Relativität der Chance

■ Bundesamt für Zivildienst droht jungem Hamburger Schauspieler die Karriere zu versauen Von Silke Mertins

Daß deutsche Behörden zuweilen jenseits des gesunden Menschenverstandes agieren, war dem anerkannten Flüchling aus Afghanistan, Samadzada Zabi-Uhlla, bekannt. Aber daß er seine Karriere als Schauspieler aufs Spiel setzen würde, damit hatte der heute 25jährige nicht gerechnet, als er sich vor eineinhalb Jahren einbürgern ließ.
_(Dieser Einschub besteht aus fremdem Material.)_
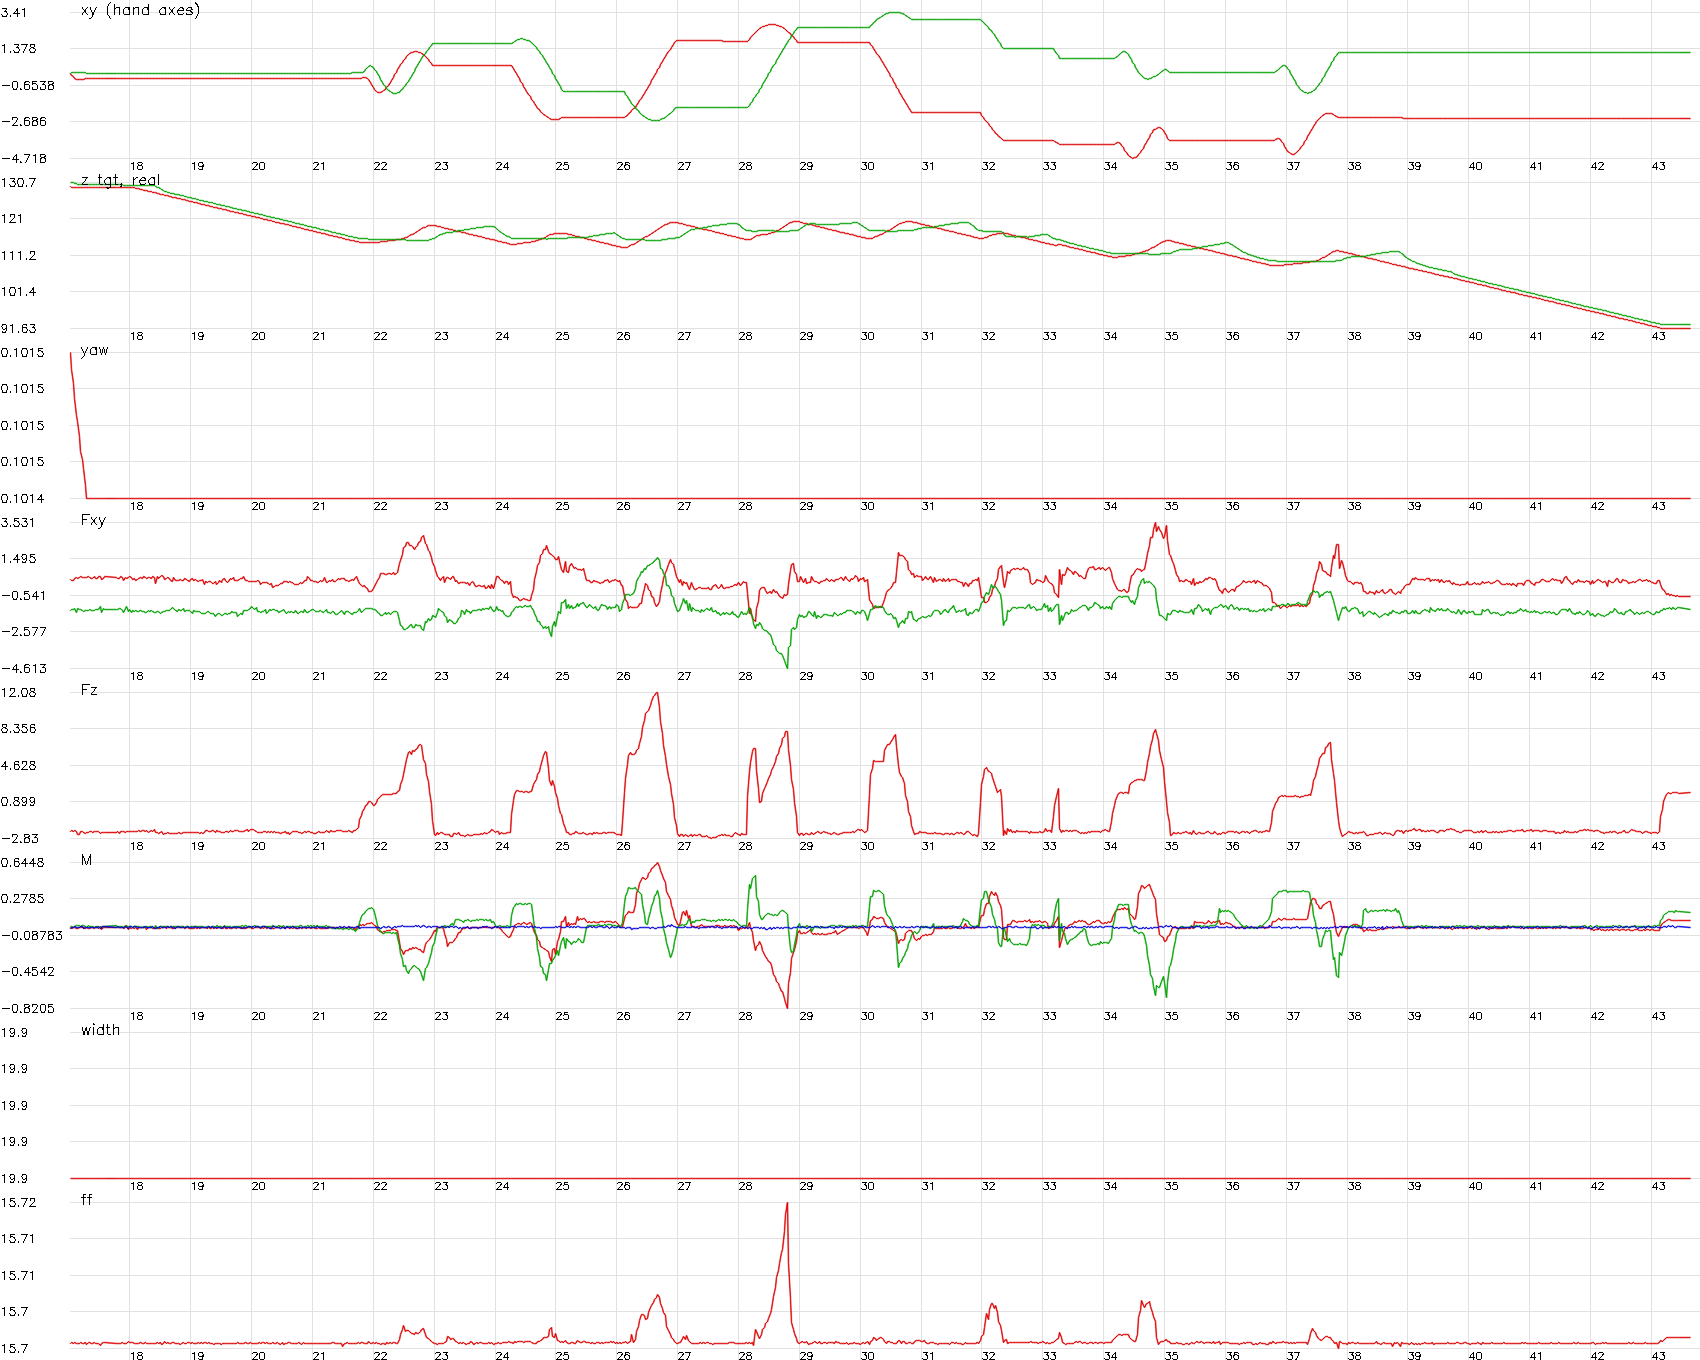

Der erste Schlag folgte dem noch druckfrischen deutschen Paß auf dem Fuße: Während andere deutsche Jungs schon mit knapp über 20 Jahren häufig nicht mal mehr gemustert werden, zog man den eben Eingebürgerten sofort nach Beendigung seiner Schauspielausbildung ein. „Pech gehabt“, sagte man ihm beim Bundesamt für Zivildienst. Mit diesem Pech konnte Zabi-Uhlla noch leben und arbeitet zur Zeit auf einer Hamburger Sozialstation.

Doch jetzt „fehlen mir die Worte“. Die Konzertdirektion Landgraf hatte dem jungen Schauspieler für drei Monate in Wien die Rolle des Santiago im Stück „Eine Frage der Ehre“ von Aron Suchin angeboten – sein erstes Engagement.

Doch aus seinem „Traumjob“ wird wahrscheinlich nichts werden. Denn obwohl die Sozialstation damit einverstanden wäre, daß Zabi-Uhlla pausiert und die drei Monate später nachholt, will das Amt für Zivildienst den Sonderurlaub nicht genehmigen. Der zuständige Sachbearbeiter Streicher kann nämlich „eine einmalige berufliche Chance“ bei dem jungen Schauspieler nicht erkennen. Einem Antrag könne nur dann stattgegeben werden, wenn wegen persönlicher, beruflicher oder wirtschaftlicher Gründe eine besondere Härte vorläge. Und die sei hier wohl nicht gegeben, weil Zabi-Uhlla auch „nach Ableistung des Zivildienstes ein vergleichbares Engagement erhalten“ könne, glaubt der des Bühnenwesens unkundige Herr Streicher. „Die legen mir Steine in den Weg“, sagt Zabi-Uhlla einigermaßen verzeifelt. Daß er die deutsche Staatsbürgerschaft angenommen hat, „bereue ich allmählich“.

Für „relativ selten“ hält auch der Kriegsdienstverweigerungs-Beauf- tragte und GALier Horst Görner, daß Zabi-Uhlla überhaupt eingezogen wurde. Im Prinzip gelte, daß „Jüngere den Älteren vorgezogen“ würden.

Auch bei Sonderurlaub „kommt es ganz darauf an, an wen man gerät“, weiß Görner aus Erfahrung. „Eine einmalige Chance muß gewährt werden.“ Aber die Einmaligkeit eines Angebots sei ja leider relativ, und „meistens weiß man es erst hinterher“. Korrekter wäre nach Görners Ansicht die Formulierung „eine seltene Chance“. Und die liegt bei dem jungen Schauspieler und seinem Wiener Santiago-Engagement ganz sicher vor. Aber in deutschen Beamtenstuben auf Kunstverstand zu stoßen, ist eben reine Glückssache.